The result is the production of molecules that can last for up to around two months in the body, according to initial laboratory studies, suggesting that these therapies could achieve effects that would otherwise take roughly 1,000 times the dose of non-replicating RNAs. The potential benefits, Wang said, are twofold: Administering low doses could make these therapies safer, and they could allow researchers to divvy up a given batch of therapeutic mRNA among more patients who are in need.

But it’s a strategy that also comes with its own challenges, as a new STAT Report explains. Self-replicating mRNAs are longer than regular mRNAs because of the self-copying machinery they encode — they can stretch up to 16 kilobytes compared to a couple of kilobases for non-replicating mRNA. At that point, simply keeping the molecule together isn’t easy.

“The manufacturing challenge of having a product that has good integrity and good potency and purity” is potentially more of an issue for these larger RNAs, said Jeffrey Ulmer, who has been working in the field for 30 years and is a consultant and adviser to Replicate and several other mRNA companies.

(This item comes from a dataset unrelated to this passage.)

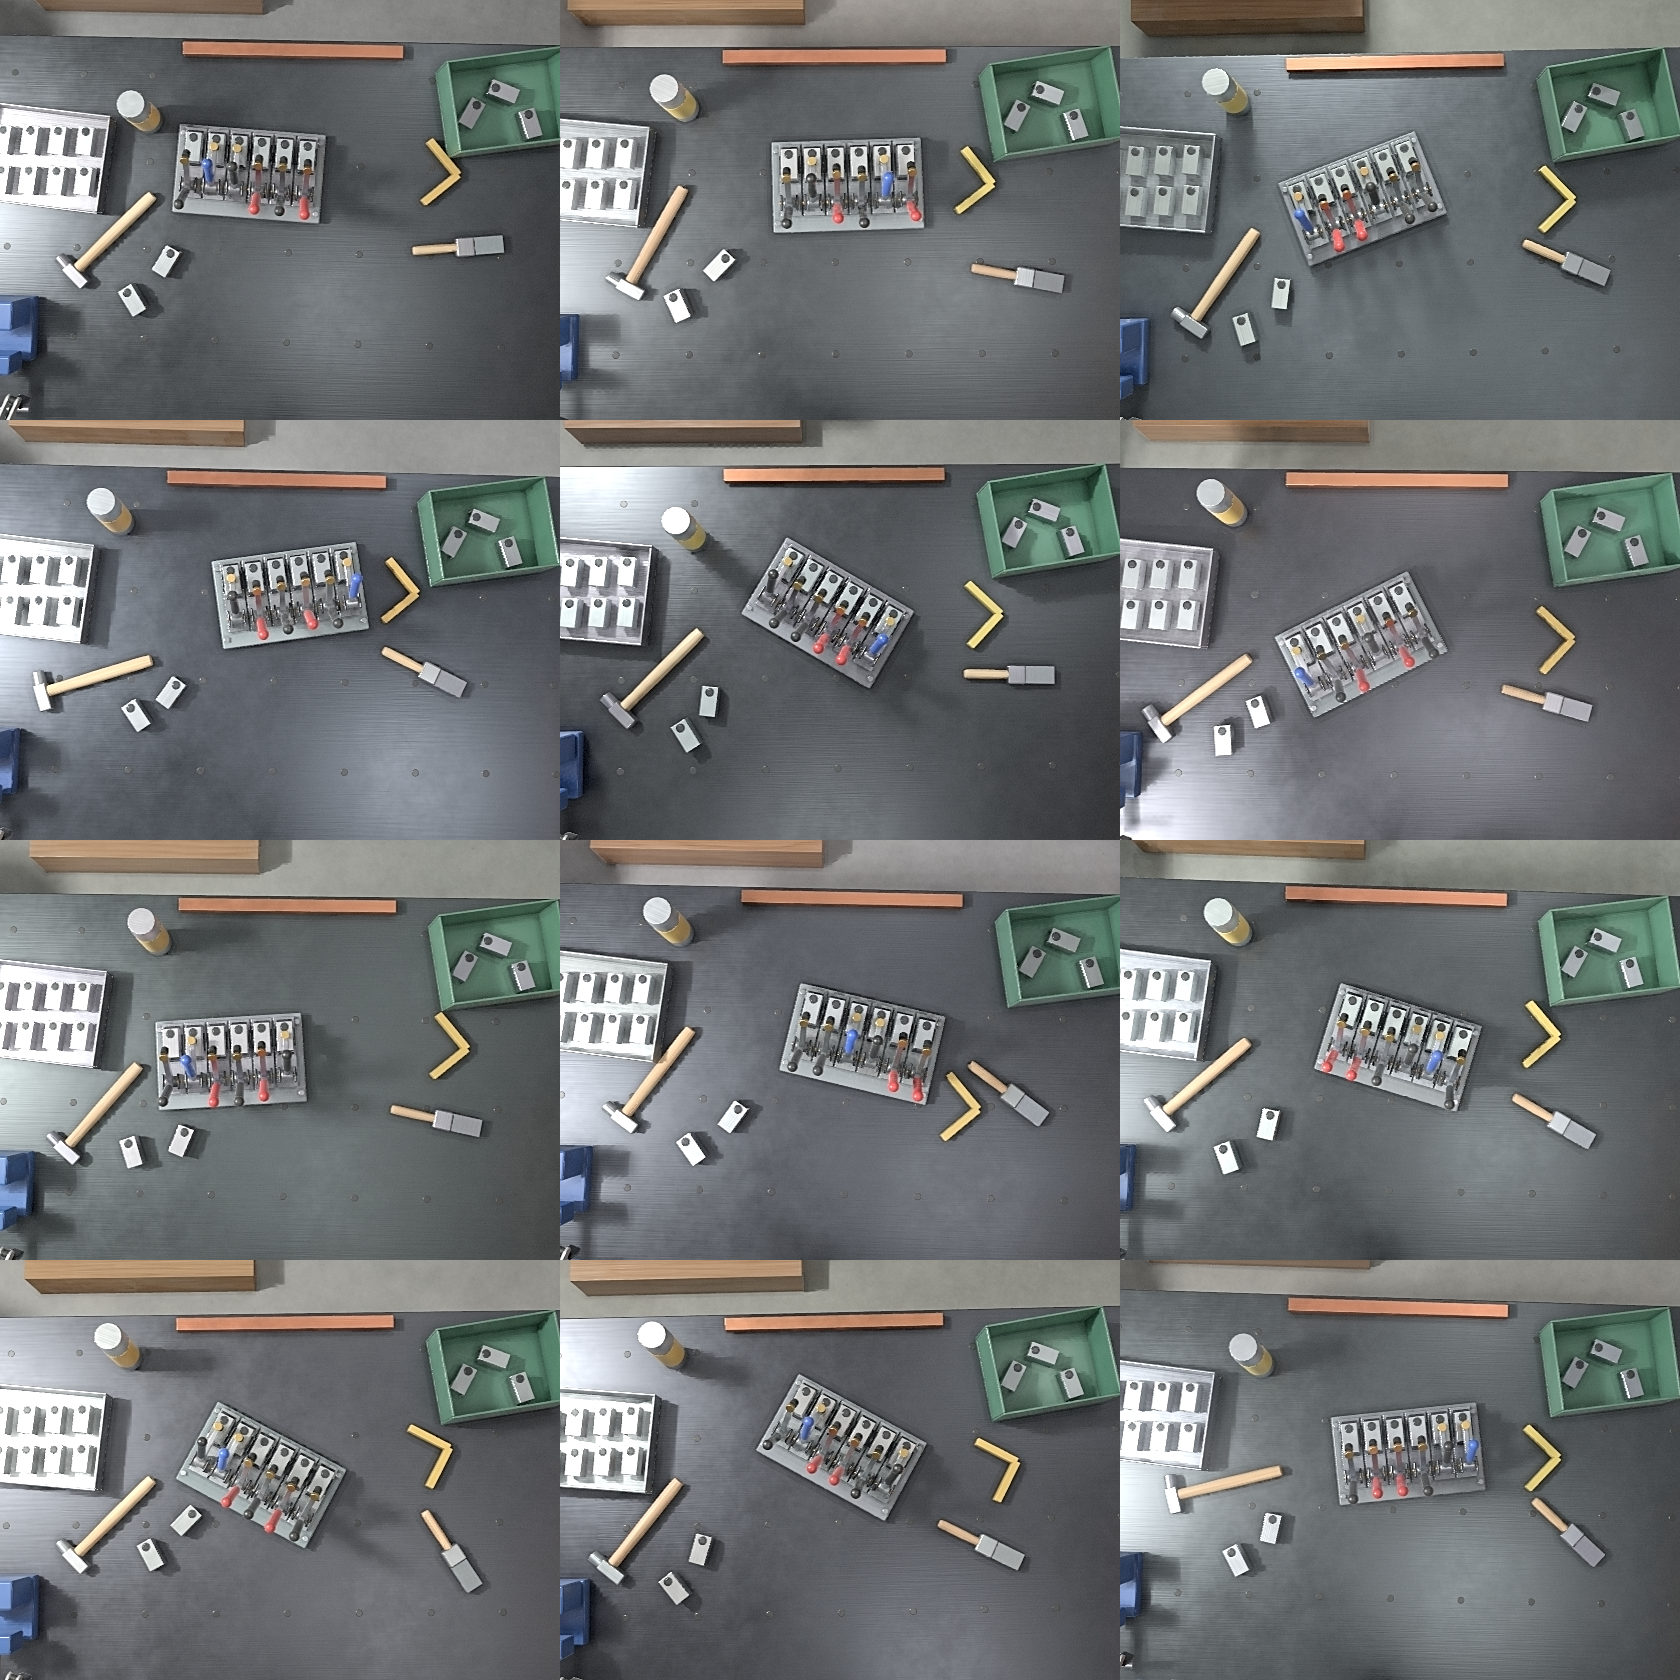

Still, Replicate has managed to synthesize mRNA of up to 16 kilobases after tweaking its manufacturing process. The San Diego company, launched in February 2020, has raised about $53 million. It is now working on a treatment for patients with estrogen-receptor positive breast cancer who have developed resistance to hormone-targeted therapies, resulting in cancer cells metastasizing throughout the body. Another one of the company’s oncology treatments encodes immune cytokines and proteins meant to make tumors more responsive to immune attacks.

Replicate is also developing self-replicating mRNA to treat inflammatory and autoimmune disorders like arthritis and colitis, by encoding proteins that essentially soak up inflammatory cytokines. Wang said that the company aims to get at least one of these drugs into clinical trials in 2023.

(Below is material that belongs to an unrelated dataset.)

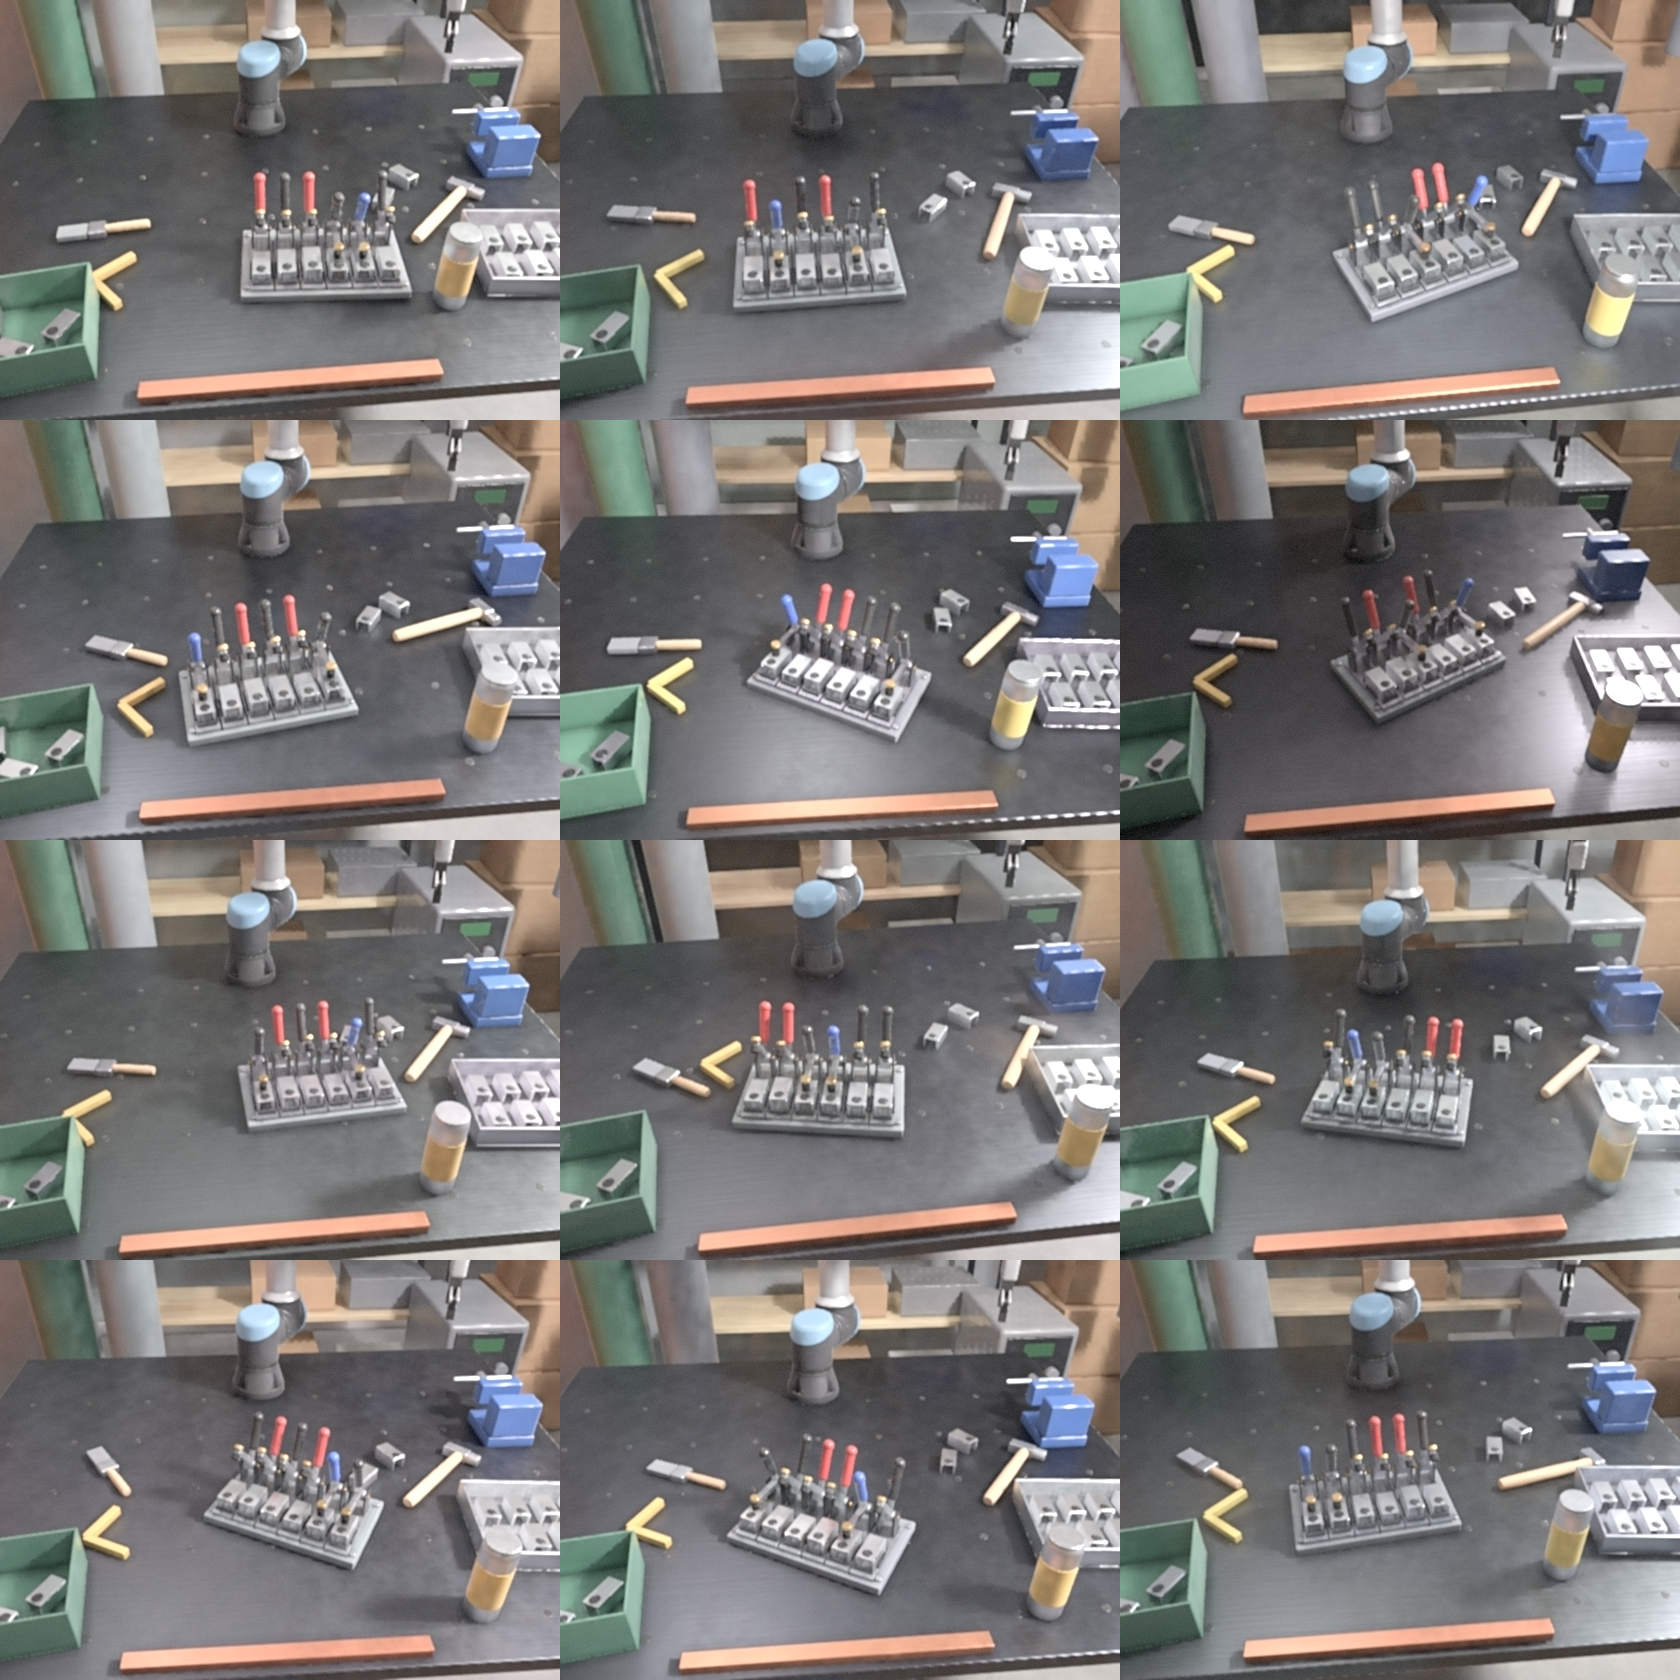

Another San Diego biotech, Arcturus Therapeutics, is focused on a different use of this technology: vaccine boosters. The reason, explained Arcturus CEO Joseph Payne, is that a tiny bit of self-amplifying mRNA could go a long way toward reigniting the body’s immune responses by restimulating these cells with high levels of a viral protein.

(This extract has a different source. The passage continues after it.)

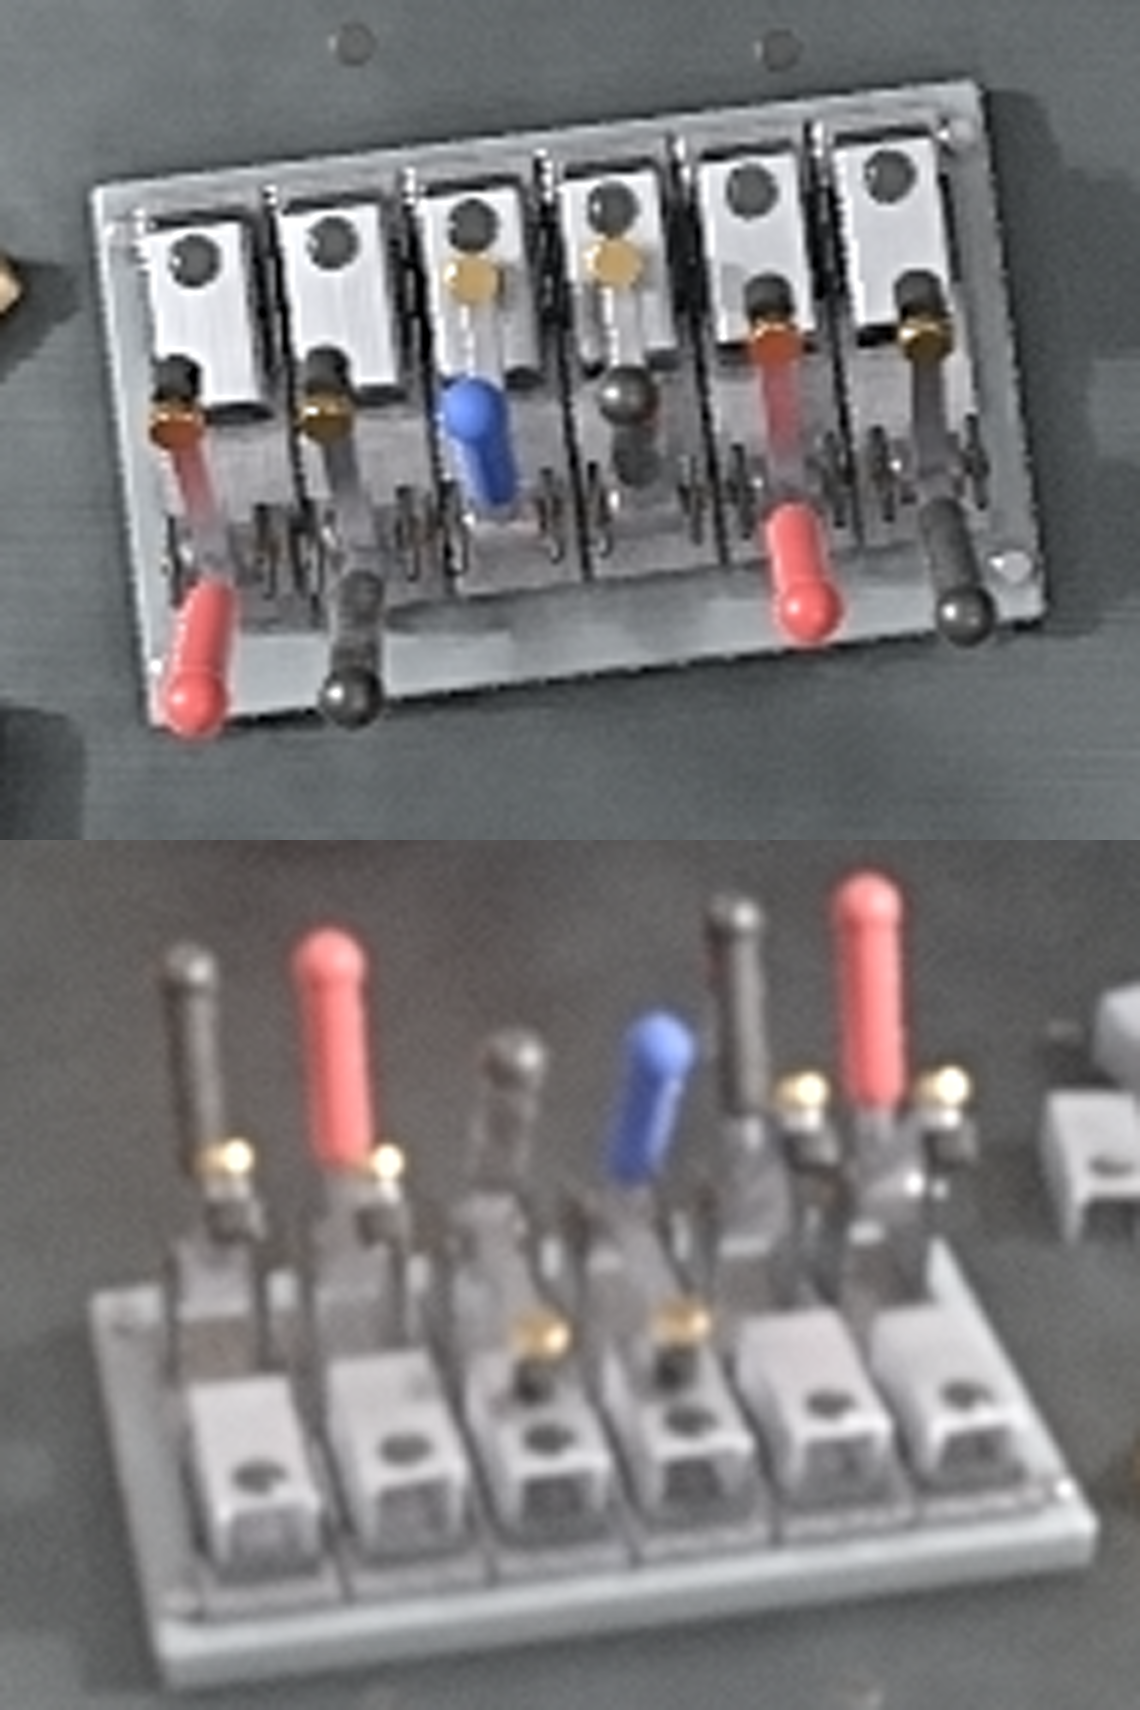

It’s a strategy that Arcturus, a publicly traded biotech founded in 2013, is testing with a self-replicating Covid-19 vaccine that is currently in clinical trials. And in mid-August, Arcturus reported data indicating that clinical trial participants who’d received the company’s vaccine as a booster still had high levels of antibodies that could block Omicron variant BA.5 six months after getting the shot.

In the long run, Payne said, he thinks self-replicating mRNA could also allow researchers to develop mRNA therapies that aren’t feasible right now.Some of the proteins in your cells last several days, while others last less than an hour. And producing a protein that’s going to break down almost immediately isn’t much help unless you can keep churning out new copies. That’s why current mRNA therapies work best for longer-lasting proteins. But having a self-copying pool of mRNA could allow cells to continue to churn out proteins that are both ephemeral and important.

The technology is drawing financial interest. Arcturus recently struck a deal with Australian life science company CSL Seqirus licensing its self-amplifying technology for an upfront payment of $200 million and, potentially, $4.3 billion in future milestone payments.

“It’s still challenging, it’s still very early,” Payne said. But, he added, “We’re really excited about that part of our pipeline.”